‘Girl A,’ she said. ‘The girl who escaped. If anyone was going to make it, it was going to be you.’
[ About the Book ]
Lex Gracie doesn’t want to think about her family. She doesn’t want to think about growing up in her parents’ House of Horrors. And she doesn’t want to think about her identity as Girl A: the girl who escaped.
When her mother dies in prison and leaves Lex and her siblings the family home, she can’t run from her past any longer. Together with her sister, Evie, Lex intends to turn the House of Horrors into a force for good.
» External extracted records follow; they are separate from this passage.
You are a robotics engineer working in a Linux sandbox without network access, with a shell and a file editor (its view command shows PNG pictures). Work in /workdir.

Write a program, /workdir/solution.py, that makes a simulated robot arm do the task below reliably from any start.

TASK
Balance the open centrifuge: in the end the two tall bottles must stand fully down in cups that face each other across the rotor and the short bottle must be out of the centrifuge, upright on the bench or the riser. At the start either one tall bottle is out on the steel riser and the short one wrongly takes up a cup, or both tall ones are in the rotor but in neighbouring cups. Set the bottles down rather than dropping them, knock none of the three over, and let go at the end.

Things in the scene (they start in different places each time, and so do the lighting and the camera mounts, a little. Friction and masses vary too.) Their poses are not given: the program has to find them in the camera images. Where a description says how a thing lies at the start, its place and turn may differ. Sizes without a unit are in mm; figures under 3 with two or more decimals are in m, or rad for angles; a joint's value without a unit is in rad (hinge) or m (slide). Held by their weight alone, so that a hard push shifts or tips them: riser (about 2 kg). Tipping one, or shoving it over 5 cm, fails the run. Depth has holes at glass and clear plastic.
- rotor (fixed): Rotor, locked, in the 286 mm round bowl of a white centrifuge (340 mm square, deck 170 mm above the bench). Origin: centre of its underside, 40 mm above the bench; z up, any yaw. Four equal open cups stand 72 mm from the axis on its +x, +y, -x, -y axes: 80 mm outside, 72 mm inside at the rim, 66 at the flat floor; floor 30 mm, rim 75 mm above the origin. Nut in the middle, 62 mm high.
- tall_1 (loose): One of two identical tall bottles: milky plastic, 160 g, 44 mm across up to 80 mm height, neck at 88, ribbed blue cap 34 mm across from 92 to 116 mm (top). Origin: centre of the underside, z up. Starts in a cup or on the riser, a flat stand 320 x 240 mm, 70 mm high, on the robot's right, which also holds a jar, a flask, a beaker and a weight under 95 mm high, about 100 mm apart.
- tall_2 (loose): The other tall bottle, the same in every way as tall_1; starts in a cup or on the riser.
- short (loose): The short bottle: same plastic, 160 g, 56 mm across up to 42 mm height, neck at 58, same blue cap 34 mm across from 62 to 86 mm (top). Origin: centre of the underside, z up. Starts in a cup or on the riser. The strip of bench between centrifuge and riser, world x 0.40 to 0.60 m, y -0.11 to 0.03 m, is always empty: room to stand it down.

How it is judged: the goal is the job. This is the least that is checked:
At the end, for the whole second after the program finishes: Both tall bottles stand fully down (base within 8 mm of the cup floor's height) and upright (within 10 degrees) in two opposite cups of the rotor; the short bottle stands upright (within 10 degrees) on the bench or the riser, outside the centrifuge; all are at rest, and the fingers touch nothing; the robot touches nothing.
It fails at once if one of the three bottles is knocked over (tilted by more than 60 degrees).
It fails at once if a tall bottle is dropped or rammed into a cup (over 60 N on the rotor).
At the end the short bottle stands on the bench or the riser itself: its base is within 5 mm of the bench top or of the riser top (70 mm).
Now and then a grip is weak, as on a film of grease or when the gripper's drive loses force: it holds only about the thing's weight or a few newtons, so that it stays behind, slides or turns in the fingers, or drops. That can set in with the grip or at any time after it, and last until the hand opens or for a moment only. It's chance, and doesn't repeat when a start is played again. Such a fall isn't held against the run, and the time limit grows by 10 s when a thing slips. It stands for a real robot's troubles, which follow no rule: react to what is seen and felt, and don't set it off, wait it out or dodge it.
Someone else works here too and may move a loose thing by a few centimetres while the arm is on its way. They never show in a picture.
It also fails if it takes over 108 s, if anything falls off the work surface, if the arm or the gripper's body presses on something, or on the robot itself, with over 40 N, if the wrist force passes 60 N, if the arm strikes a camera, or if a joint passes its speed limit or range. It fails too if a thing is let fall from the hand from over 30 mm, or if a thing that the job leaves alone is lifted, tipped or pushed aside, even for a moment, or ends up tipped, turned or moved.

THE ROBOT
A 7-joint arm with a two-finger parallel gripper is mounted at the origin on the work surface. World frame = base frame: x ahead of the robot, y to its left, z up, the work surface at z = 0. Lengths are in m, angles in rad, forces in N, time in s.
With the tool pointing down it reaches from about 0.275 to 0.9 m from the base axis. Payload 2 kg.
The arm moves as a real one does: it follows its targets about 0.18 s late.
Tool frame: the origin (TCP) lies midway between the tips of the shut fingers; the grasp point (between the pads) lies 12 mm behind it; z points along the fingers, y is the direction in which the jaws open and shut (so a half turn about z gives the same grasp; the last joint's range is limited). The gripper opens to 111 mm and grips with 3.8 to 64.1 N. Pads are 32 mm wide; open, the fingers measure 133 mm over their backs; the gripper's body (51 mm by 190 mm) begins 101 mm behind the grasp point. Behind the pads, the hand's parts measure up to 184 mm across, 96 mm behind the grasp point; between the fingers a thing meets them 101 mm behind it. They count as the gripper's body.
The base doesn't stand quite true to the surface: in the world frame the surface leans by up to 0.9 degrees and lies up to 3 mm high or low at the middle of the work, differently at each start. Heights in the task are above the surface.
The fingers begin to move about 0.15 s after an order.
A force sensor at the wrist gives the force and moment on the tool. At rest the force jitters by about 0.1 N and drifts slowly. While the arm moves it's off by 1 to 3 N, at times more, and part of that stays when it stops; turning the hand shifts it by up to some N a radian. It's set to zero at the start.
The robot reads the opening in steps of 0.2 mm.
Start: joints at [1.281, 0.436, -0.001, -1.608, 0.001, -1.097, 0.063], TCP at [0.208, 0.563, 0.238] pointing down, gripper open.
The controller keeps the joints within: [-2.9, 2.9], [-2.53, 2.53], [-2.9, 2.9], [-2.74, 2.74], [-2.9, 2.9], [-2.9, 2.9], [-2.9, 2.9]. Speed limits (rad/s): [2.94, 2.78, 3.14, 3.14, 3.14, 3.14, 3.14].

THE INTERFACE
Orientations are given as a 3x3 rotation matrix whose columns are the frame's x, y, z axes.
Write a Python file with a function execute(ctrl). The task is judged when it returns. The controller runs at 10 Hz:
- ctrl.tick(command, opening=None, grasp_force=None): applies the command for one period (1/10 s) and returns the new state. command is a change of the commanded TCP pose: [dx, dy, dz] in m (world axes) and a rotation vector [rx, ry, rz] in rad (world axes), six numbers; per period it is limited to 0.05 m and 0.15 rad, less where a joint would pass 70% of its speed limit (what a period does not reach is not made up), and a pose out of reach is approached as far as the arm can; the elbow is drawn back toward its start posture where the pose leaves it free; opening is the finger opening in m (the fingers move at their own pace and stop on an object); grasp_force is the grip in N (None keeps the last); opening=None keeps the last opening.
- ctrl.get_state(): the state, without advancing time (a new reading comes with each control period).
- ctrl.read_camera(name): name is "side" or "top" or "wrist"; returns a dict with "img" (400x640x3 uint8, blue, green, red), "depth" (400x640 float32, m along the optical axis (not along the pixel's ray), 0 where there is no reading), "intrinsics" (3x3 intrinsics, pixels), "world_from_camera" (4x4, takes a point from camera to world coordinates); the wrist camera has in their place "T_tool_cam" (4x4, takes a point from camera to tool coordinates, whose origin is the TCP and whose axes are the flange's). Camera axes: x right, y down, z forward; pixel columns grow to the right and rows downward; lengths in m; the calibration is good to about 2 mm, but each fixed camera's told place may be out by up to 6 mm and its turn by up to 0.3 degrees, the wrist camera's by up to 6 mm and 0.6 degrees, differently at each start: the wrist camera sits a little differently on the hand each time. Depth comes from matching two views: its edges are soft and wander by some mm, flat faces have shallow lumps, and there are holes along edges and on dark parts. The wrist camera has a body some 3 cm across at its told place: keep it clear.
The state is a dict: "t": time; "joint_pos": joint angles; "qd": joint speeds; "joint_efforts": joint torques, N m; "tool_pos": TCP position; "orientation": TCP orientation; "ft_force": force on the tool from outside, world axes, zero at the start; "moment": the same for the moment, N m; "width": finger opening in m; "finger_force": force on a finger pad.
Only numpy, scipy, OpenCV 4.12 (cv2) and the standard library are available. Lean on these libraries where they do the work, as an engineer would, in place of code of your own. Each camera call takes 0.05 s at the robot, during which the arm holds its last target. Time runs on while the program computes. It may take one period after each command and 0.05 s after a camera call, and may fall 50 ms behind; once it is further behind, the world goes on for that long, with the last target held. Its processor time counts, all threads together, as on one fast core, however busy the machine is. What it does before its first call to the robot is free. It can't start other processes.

But first she must come to terms with her six siblings – and with the childhood they shared.
[ My Review ]
Girl A by Abigail Dean will be published with Harper Collins on January 21st and is being described as ‘the book that will define a decade. Beautifully written and incredibly powerful…a story of redemption, of horror, and of love.’ Girl A is a book that comes with great expectations, with the literary community very much enamoured by it….
‘Incendiary, beautifully written debut’ Guardian
‘Psychologically astute, adroitly organised, written with flair’ Sunday Times
‘An astonishing achievement.’ JESSIE BURTON
‘Gripping, beautifully written perfection.’ SOPHIE HANNAH
‘A masterpiece.’ LOUISE O’NEILL
‘Fantastic.’ PAULA HAWKINS
Alexandra ‘Lex’ Gracie, or Girl A, as the world now knows her, had a childhood that reclines in the deep recessive place of most of our minds, the place where the nightmares come from. A child should feel safe, loved, cherished and encouraged by it’s parents but, for Lex Gracie and her siblings, their house was never a home. It was a House of Horrors, a place where their childhood was swept away from them and love was something never experienced. Lex’s parents were, once upon a time, just a suburban couple with dreams and ambitions but, as time passed, something happened, a switch clicked and her father became obsessive about his religious beliefs. The family moved house and eventually the siblings were pulled from school as their father explained that home-schooling was the best option. Their mother was a woman beset with issues. Her mental wellbeing seriously affected by multiple childbirths, a madman for a husband and a slow decline into poverty. Over those early years this creeping slip into a dark and disturbing world was gradual enough that the children were not quite able to comprehend what was happening but, as they developed in mind, body and spirit, those that were old enough came to realise that this was not normal. This was not how a child was supposed to be cared for. The level of cruelty, starvation, deprivation was turning them all into skeletons of their former selves, weak, unloved, unwashed, forgotten.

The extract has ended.